Over all sectors (including commercial, industrial, dairy, lifestyle and residential) the capital value has increased 21.4 per cent since the 2012 revaluation, and the land value has increased 30.2 per cent.
For residential property, the average house value (capital value) excluding chattels has increased 27.2 per cent to $441,525 since the 2012 revaluation. The average section value (land value) has increased 36.8 per cent to $220,422.
Click here to see a breakdown of the changes across the city
In general, capital values have increased between 22 per cent and 32.5 per cent in most suburbs. The exception is in the CBD where capital values increased by 2.2 per cent, and in the Frankton area where capital values have increased by 18.6 per cent. There are not many residential properties in the CBD and the slight increases have mainly been driven by the level of demand for residential apartments.
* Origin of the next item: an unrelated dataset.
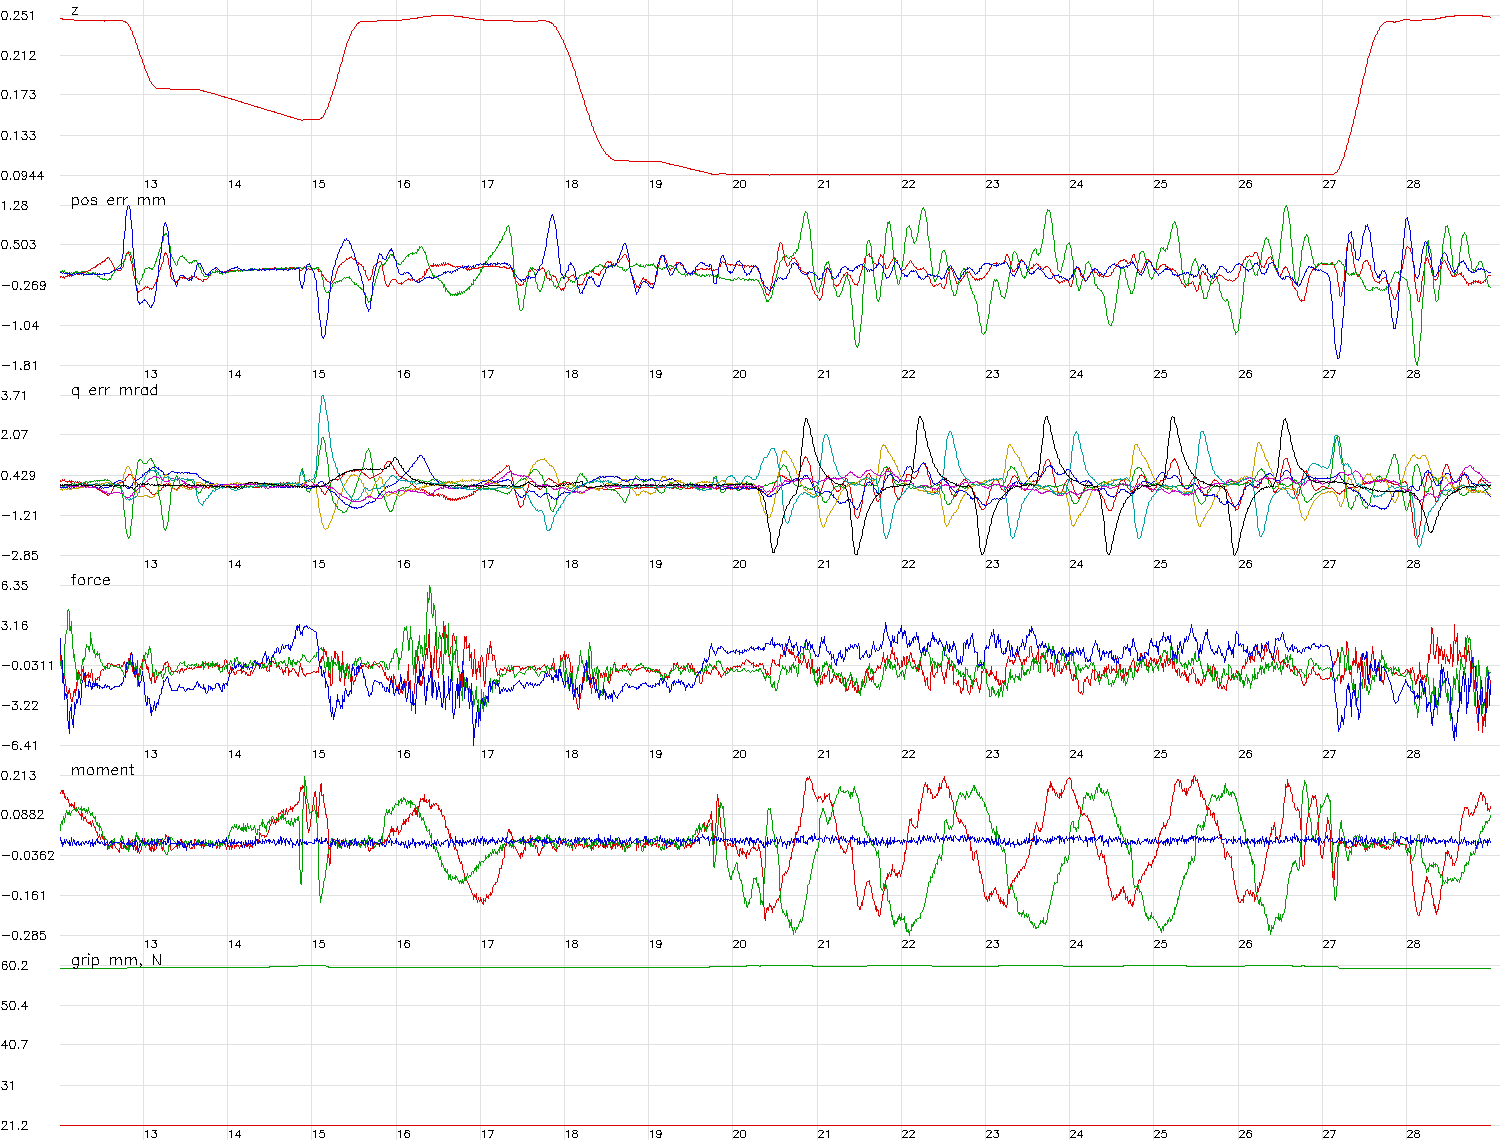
Land values have increased between 20.7 per cent and 40.9 per cent in most suburbs. The exceptions are in the city where land values only increased by 5 per cent and – at the other end of the scale – in the Melville, Glenview, Pukete, St Andrews and Frankton areas where land values increased between 46.6 per cent and 50.6 per cent. The increases in these areas are a result of new subdivision developments such as Titoki Park and Northbrook in Pukete and as a result of increasing sales prices for both improved and vacant properties in these areas.
The residential market in Hamilton in the months leading up to the revaluation date of 1 September was extremely buoyant. Sales prices increased exponentially on the back of strong demand from first home buyers and investors. This has resulted in increased rating values across the city.